2. We must be convinced as believers that covetous desires are the height of hypocrisy. We will have a hard time pointing out the selfishness in others by congratulating and rewarding our own selfishness. This heart of ours is deceitful and desperately wicked. Even Paul admitted, “I had not known lust, except the law had said, Thou shalt not covet” (Rom 7:7). Thomas Watson, an old Puritan writer, called covetousness “The mother sin”5 and showed how all ten commandments are underpinned by this most basic human fault. The breaking of each commandment is a covetous act done for some selfish gain.
I think it is no secret that our churches and our evangelistic efforts are often mere fronts for feeding our own ego. We have a innate desire to be seen and applauded that hounds us constantly. An older writer said, “The enemy whom the Christian combats is his own heart: for he is required to turn arms against himself. He must suspend all sentiments of self-love; he must become his own executioner, and, to use the ideas and expressions of Jesus Christ, he must actually deny himself.”6
If we are to bring the sinner to the place of repentance, in an age which denies moral obligation and exalts self-worth, we must give up our own selfish ambitions. It may be true that we can attract pagans by showing aggressive ambition, but we cannot bring them to repentance. If the cross is lifted up rather than ourselves, God will use us to bring men to himself.
3. We must be willing to accept the vilification which will come our way if we preach the need for repentance.

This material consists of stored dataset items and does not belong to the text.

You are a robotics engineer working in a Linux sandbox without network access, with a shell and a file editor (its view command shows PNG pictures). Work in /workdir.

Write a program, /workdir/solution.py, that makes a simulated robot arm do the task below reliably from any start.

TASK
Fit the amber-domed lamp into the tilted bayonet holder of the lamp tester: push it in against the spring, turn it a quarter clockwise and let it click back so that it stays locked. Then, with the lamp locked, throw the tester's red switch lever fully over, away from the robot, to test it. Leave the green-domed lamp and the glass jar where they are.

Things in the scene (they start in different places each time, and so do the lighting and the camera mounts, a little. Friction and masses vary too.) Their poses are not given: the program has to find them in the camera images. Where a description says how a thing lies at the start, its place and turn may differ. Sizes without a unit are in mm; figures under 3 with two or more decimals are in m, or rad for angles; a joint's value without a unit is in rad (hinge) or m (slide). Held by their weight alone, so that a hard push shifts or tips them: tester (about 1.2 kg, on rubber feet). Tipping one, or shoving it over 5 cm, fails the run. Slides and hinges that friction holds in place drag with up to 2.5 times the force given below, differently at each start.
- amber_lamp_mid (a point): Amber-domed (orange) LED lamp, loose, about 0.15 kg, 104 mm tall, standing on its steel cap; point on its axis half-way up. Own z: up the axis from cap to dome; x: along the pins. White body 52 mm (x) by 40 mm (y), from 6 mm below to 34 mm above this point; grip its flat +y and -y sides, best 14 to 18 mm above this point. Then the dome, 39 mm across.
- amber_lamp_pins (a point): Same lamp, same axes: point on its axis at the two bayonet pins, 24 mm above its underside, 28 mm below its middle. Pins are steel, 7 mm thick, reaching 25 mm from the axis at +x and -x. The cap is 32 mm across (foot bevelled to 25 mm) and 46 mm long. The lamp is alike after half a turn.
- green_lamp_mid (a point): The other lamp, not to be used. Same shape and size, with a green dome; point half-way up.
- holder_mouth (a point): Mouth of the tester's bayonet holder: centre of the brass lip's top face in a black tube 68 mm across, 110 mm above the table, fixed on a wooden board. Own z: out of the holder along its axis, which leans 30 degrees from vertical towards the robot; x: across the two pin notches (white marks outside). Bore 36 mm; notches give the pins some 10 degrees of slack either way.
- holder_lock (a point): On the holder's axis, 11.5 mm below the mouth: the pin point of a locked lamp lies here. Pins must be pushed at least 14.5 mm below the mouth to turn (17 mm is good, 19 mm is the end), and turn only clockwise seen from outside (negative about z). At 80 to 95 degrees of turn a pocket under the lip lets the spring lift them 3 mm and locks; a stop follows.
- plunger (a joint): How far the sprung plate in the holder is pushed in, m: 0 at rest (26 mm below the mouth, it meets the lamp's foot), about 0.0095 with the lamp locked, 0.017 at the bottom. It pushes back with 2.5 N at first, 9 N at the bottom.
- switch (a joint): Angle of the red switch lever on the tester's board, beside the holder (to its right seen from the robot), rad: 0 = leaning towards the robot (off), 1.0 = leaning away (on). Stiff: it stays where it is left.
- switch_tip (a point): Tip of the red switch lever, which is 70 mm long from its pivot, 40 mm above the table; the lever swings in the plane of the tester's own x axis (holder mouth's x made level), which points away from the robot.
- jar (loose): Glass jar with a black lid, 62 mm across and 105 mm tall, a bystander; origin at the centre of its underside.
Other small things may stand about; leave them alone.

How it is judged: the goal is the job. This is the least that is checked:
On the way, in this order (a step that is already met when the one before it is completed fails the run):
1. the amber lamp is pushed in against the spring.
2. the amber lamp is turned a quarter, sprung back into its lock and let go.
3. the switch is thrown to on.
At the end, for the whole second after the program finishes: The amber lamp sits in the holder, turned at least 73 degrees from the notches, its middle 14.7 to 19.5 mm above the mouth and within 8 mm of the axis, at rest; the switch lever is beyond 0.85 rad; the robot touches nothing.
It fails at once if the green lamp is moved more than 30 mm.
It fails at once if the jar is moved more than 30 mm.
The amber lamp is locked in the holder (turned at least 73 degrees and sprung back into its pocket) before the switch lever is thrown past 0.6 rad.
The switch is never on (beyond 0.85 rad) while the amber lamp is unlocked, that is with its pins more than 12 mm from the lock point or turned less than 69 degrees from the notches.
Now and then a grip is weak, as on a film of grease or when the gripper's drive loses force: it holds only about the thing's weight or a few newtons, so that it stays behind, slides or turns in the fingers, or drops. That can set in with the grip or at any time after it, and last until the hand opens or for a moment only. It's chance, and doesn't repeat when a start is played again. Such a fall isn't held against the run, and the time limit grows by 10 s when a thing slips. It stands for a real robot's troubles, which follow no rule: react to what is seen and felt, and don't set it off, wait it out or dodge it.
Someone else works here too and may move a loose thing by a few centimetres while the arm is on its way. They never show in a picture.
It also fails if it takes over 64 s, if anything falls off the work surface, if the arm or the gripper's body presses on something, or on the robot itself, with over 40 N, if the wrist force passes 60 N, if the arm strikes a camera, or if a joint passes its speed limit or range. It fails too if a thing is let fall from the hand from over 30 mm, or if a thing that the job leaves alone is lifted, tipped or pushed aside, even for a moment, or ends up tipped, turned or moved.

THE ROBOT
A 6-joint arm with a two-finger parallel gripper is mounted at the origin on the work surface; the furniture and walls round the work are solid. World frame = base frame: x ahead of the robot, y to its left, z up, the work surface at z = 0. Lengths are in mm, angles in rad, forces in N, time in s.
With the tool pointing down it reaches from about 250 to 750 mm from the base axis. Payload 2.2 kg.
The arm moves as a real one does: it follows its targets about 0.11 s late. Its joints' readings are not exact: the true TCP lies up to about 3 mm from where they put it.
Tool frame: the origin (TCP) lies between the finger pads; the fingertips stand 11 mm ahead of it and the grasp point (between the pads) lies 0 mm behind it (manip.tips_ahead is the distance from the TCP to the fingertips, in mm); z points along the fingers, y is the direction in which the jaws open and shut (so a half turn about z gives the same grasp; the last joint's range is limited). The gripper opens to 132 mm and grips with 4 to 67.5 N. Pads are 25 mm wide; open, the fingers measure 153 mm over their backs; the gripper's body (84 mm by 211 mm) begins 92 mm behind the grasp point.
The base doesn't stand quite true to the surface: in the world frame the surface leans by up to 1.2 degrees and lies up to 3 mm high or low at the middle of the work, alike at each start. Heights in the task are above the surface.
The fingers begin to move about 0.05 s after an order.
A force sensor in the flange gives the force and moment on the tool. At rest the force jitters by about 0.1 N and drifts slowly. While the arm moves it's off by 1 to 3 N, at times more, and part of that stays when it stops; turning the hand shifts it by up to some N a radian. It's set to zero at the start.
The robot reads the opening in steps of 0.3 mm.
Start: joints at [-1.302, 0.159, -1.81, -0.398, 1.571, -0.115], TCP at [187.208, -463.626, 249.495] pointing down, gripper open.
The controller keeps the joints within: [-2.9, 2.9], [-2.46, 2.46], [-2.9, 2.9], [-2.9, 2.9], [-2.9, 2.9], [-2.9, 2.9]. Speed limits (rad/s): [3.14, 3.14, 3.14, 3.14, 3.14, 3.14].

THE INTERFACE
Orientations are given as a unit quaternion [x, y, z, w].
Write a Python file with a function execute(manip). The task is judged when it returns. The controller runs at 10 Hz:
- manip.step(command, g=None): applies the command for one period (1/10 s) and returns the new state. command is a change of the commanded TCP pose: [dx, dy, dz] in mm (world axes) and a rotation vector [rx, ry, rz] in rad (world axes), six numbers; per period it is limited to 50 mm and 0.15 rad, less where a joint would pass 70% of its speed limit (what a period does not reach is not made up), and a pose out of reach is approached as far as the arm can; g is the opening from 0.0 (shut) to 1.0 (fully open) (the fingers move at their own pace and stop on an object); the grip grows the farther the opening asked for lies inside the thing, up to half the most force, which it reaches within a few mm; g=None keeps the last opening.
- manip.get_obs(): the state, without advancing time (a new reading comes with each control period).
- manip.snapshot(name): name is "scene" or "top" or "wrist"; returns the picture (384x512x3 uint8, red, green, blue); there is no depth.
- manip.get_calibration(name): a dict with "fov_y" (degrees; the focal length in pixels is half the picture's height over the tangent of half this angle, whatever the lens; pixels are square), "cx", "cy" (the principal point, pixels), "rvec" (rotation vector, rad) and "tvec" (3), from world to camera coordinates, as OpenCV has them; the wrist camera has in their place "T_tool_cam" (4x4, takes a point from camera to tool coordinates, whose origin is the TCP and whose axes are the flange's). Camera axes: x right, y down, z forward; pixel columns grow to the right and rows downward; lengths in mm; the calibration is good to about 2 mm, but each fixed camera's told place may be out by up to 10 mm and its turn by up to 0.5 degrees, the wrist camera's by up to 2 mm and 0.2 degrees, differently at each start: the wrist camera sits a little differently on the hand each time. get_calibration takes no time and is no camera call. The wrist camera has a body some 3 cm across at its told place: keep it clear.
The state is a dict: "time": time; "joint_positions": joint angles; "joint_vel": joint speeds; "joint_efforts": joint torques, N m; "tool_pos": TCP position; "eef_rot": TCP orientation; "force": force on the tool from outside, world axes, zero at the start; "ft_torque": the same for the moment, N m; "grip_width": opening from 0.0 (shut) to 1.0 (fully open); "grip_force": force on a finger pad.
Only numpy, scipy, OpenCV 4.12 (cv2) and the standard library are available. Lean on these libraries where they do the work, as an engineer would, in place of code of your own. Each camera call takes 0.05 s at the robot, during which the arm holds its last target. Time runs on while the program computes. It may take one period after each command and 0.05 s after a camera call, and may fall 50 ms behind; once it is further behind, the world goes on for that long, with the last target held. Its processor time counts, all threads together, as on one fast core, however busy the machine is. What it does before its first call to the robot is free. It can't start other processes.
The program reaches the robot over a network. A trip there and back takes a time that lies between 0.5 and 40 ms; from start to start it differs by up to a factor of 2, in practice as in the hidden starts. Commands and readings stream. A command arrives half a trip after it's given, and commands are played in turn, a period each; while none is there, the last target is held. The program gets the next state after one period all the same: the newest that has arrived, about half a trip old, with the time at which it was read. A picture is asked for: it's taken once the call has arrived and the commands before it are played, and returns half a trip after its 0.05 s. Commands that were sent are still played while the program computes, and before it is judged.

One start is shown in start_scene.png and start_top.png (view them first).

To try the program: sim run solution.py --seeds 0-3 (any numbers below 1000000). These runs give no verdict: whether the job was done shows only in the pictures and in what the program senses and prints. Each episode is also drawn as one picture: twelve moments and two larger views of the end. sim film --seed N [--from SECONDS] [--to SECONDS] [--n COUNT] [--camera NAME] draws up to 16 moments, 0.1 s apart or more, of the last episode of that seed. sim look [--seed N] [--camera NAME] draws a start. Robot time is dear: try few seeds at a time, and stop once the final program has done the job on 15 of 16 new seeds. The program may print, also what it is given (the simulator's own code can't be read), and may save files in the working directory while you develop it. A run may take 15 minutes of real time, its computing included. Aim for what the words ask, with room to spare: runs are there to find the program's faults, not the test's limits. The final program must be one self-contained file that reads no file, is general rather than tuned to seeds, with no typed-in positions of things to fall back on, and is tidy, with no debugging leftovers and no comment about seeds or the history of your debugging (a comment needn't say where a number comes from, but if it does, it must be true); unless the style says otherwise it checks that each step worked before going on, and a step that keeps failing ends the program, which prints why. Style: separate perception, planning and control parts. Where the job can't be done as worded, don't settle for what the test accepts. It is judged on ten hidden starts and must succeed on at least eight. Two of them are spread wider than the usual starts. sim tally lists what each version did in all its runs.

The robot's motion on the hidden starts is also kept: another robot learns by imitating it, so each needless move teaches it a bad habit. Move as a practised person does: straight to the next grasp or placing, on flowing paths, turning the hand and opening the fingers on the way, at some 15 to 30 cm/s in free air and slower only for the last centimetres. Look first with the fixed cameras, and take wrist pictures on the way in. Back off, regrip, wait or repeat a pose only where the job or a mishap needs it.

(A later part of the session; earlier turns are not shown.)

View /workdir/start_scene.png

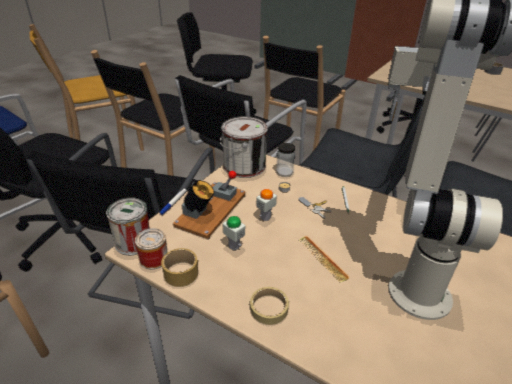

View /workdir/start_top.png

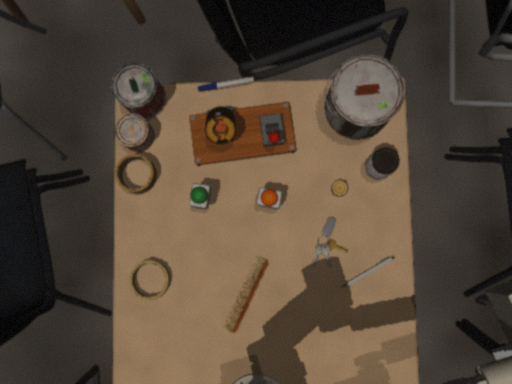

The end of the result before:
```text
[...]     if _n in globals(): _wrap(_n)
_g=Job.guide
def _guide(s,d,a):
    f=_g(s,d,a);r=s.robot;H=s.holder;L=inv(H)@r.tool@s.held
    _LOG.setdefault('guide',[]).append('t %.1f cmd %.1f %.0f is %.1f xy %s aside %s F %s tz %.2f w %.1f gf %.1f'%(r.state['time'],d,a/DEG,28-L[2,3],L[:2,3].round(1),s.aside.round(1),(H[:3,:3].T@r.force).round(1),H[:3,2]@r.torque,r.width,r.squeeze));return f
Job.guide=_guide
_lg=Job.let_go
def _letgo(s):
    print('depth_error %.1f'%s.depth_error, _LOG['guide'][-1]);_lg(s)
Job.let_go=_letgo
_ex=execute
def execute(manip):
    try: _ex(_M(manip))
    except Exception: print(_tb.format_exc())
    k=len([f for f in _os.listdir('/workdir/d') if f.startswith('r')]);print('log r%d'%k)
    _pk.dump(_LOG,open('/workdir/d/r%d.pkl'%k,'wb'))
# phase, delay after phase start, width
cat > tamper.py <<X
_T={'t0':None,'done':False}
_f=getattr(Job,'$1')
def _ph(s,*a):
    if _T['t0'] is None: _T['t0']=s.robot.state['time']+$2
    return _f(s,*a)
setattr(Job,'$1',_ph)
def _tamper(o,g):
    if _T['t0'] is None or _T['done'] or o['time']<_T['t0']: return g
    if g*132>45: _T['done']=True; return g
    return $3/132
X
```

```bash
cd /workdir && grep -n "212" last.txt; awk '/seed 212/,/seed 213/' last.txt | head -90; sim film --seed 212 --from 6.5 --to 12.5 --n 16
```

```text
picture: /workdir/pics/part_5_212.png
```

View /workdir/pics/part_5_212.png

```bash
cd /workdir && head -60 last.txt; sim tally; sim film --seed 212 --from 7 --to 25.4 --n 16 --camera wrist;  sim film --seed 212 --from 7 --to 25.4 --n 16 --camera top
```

We are seeing this kind of hatred for morality directed socially at the “religious right” and politically at conservatives, but I wonder if we find it directed at us purely because we speak for Christ? In Peter’s first epistle written to suffering Christians, he admonishes the believers in every chapter to accept suffering as Christians, not as law breakers, “for if you take it patiently, this is acceptable with God” (2:20). Since Christ has suffered for us, we are to “arm” ourselves “with the same mind” (4:1).

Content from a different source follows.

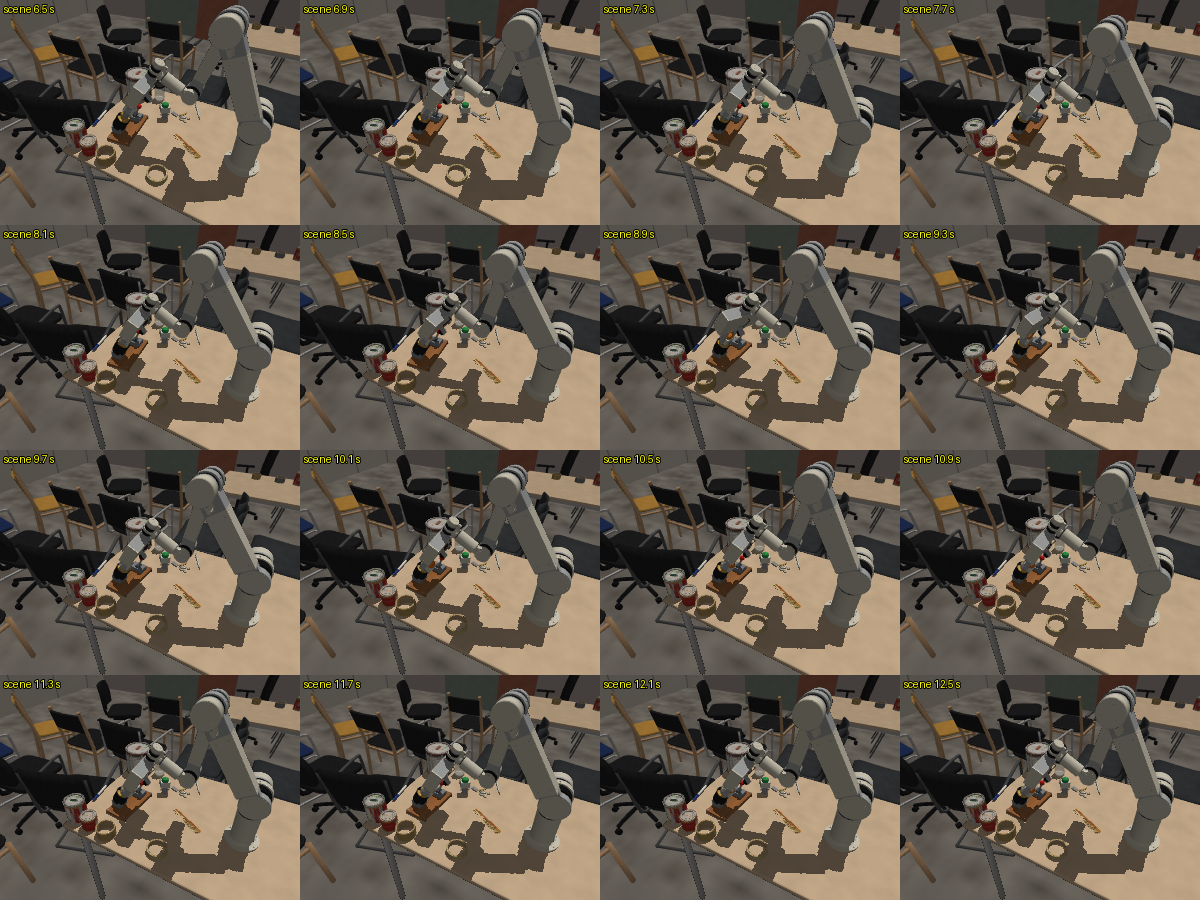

It was October 19, 1856, as Charles Spurgeon was preaching to twelve thousand people in Surrey Music Hall that someone yelled “Fire!”. Seven people died trying to escape the bogus alarm, and Spurgeon was terribly vilified as a “ranting charlatan.” After days of soul-searching and agony, Spurgeon emerged from the ordeal while walking with his wife in the garden, and said, “How foolish I have been! What does it matter what becomes of me if the Lord is glorified? If He is exalted, let Him do as He pleases with me. Oh, wifey, I see it all now.”7 That is the true evangelistic spirit that we find in the apostles throughout the book of Acts!
Our generation of believers may meet the Lord in the air! This generation of pagans has only one chance at salvation. We who love heaven more than earth, we who hate the garment spotted by the flesh, must have this kind of compassion, making a difference! That ministry of compassion must somehow convince the pagans that they are wrong, that only repentance from their selfish sins is acceptable before a holy God.
Notes: 1. Diogenes Allen, Christian Belief in a Postmodern World (Louisville: W/JKP, 1989) 106. 2. David Wells, No Place For Truth (Grand Rapids: Eerdmans, 1993) 268. 3. Ravi Zacharias, a tape series called Truth, Evangelism and the Postmodern Mind (May, 1998) tape 1. 4. Francis Schaeffer, True Spirituality (Wheaton: Tyndale, 1971) 127. 5. Thomas Watson, Exposition on the Shorter Catechism (downloaded from Banner of Truth, Edinburgh). 6. Jacques Saurin, “Christian Heroism,” Orations, IV (New York: Collier, 1902) 1752. 7. William J. Petersen, “Meet Charles and Susie Spurgeon” a chapter in a collection of short biographies called C.S. Lewis had a Wife, Catherine Marshall had a Husband (Wheaton: Tyndale House, 1985) 144.